If you have more than one user account on a Linux system, you do not need to log out and back again to switch impersonations. There are special shell commands that allow you to access files and execute programs as other users, provided you know their user names and passwords. Thanks to this mechanism, you can spend most of the time as a user with low-privileges and switch to a higher-privileged account only if you need to.
The advantage of running as a non-privileged user is that any mistakes you happen to make are very unlikely to damage the system. System-critical components can only be altered by the root user.
File permissions
Each file belongs to one of the users — that is, each file has an owner. Additionally, a file can be assigned to a group of users, but the owner must be a member of that group. Each file has three kinds of permissions: read, write and execute. These permissions can be assigned to three kinds of owner relations: owner, group and other. Other includes all users who are not the owner of the file and do not belong to the group which owns the file. Only the file owner or the superuser (root) can change the permissions or ownership of a file.
This system allows precise control over who can do what on a given computer. Users can be prevented from modifying system files by removing the “write” permission from them, or from executing certain commands by removing the “execute” permission. Notice that users may be allowed to execute programs but not alter them. This is very important, since most Linux systems include a compiler that allows you to create your own programs.
File permissions are usually given as three octal digits (each from 0 to 7). The digits represent the permissions for, respectively, owner, group and other users. Each digit is the sum of permission codes: 1 for execute, 2 for write and 4 for read. For example, “755” allows everyone to read or execute the file, but only its owner can write it. “400” allows the owner to read the file, and no one else is allowed to do anything. “540” allows the owner to read or execute the file, group members to only read the file and other users to do nothing.
Some important concepts in Linux
How to create a link in Linux?
In your Linux file system, a link is a connection between a file name and the actual data on the disk. There are two main types of links that can be created: “hard” links, and “soft” or symbolic links.

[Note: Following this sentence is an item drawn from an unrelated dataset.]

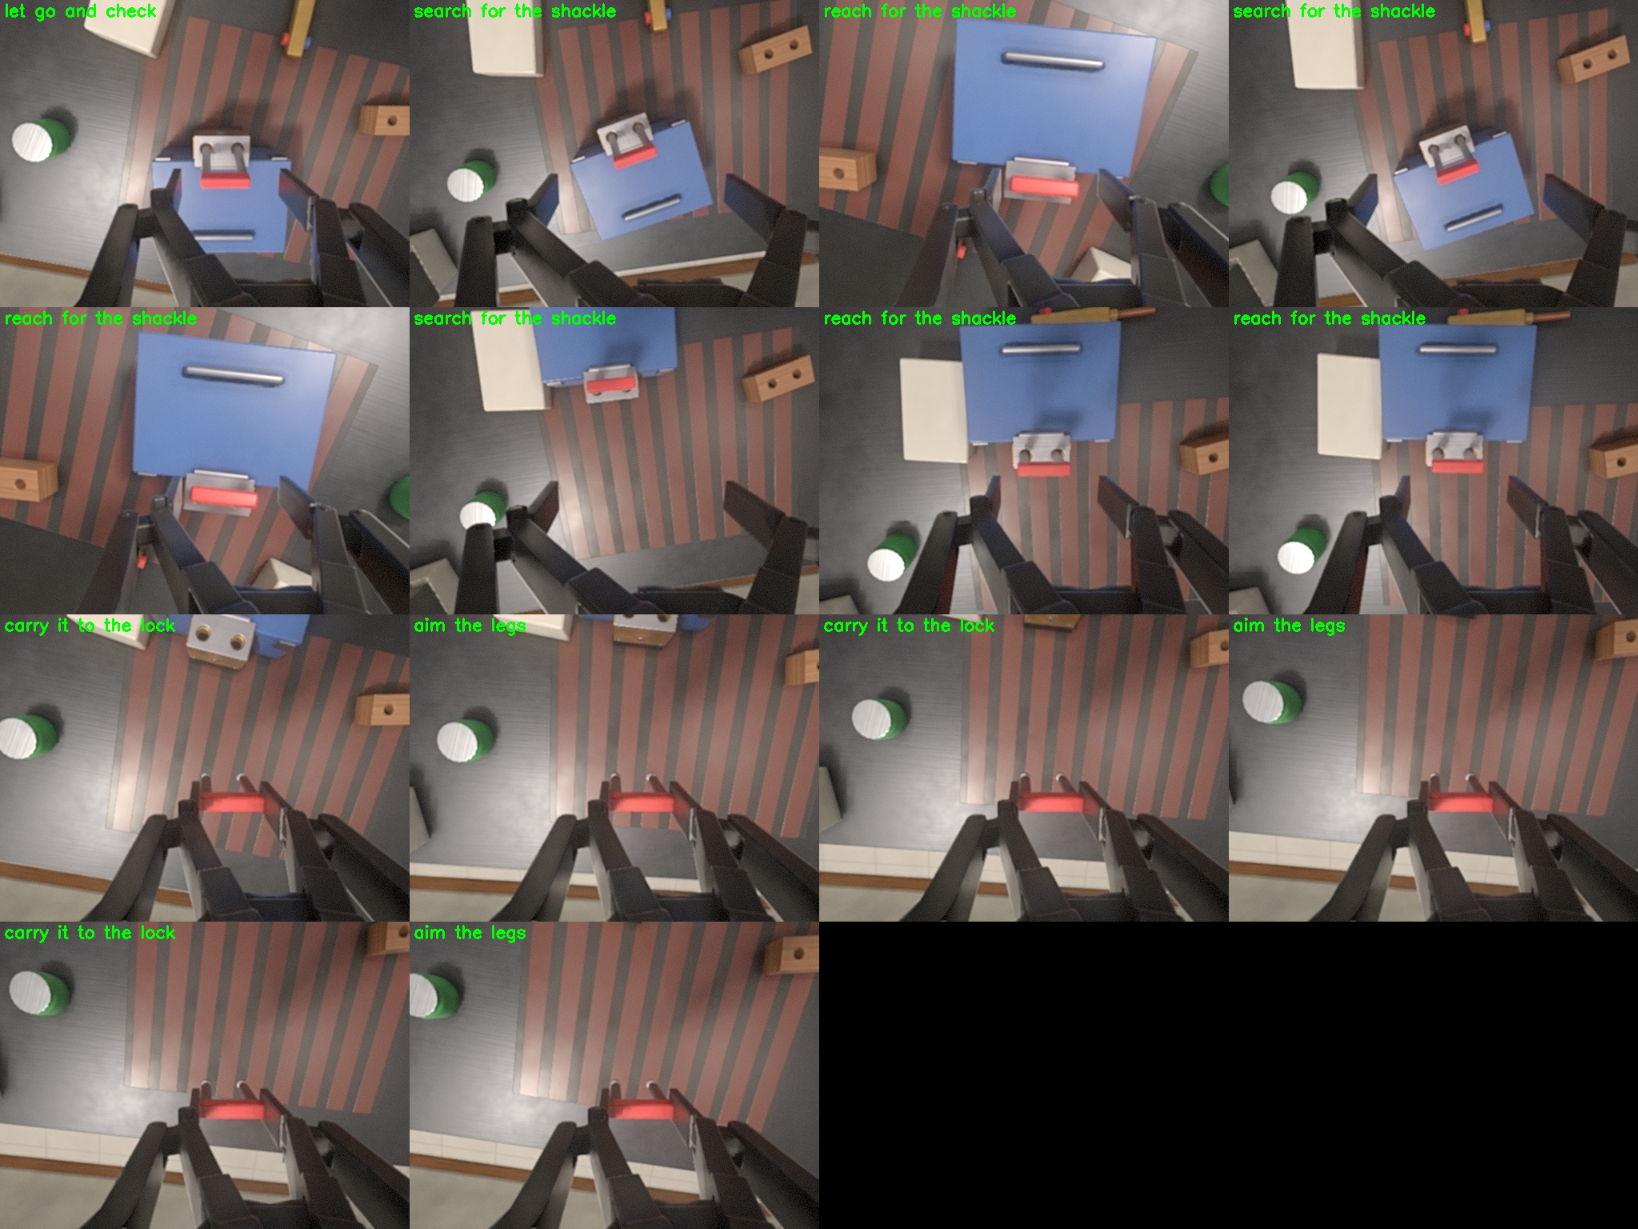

Hard links are low-level links which the system uses to create elements of the file system itself, such as files and directories.
A symbolic link is a special file that points to another file or directory, which is called the target. Once created, a symbolic link can be used in place of the target file name. It can have a unique name, and be located in any directory. Multiple symbolic links can even be created to the same target file, allowing the target to be accessed by multiple names.
The symbolic link is a file in its own right, but it does not contain a copy of the target file’s data.
It is similar to a shortcut in Microsoft Windows: if you delete a symbolic link, the target is unaffected. Also, if the target of a symbolic link is deleted, moved, or renamed, the symbolic link is not updated. When this happens, the symbolic link is called “broken” or “orphaned,” and will no longer function as a link.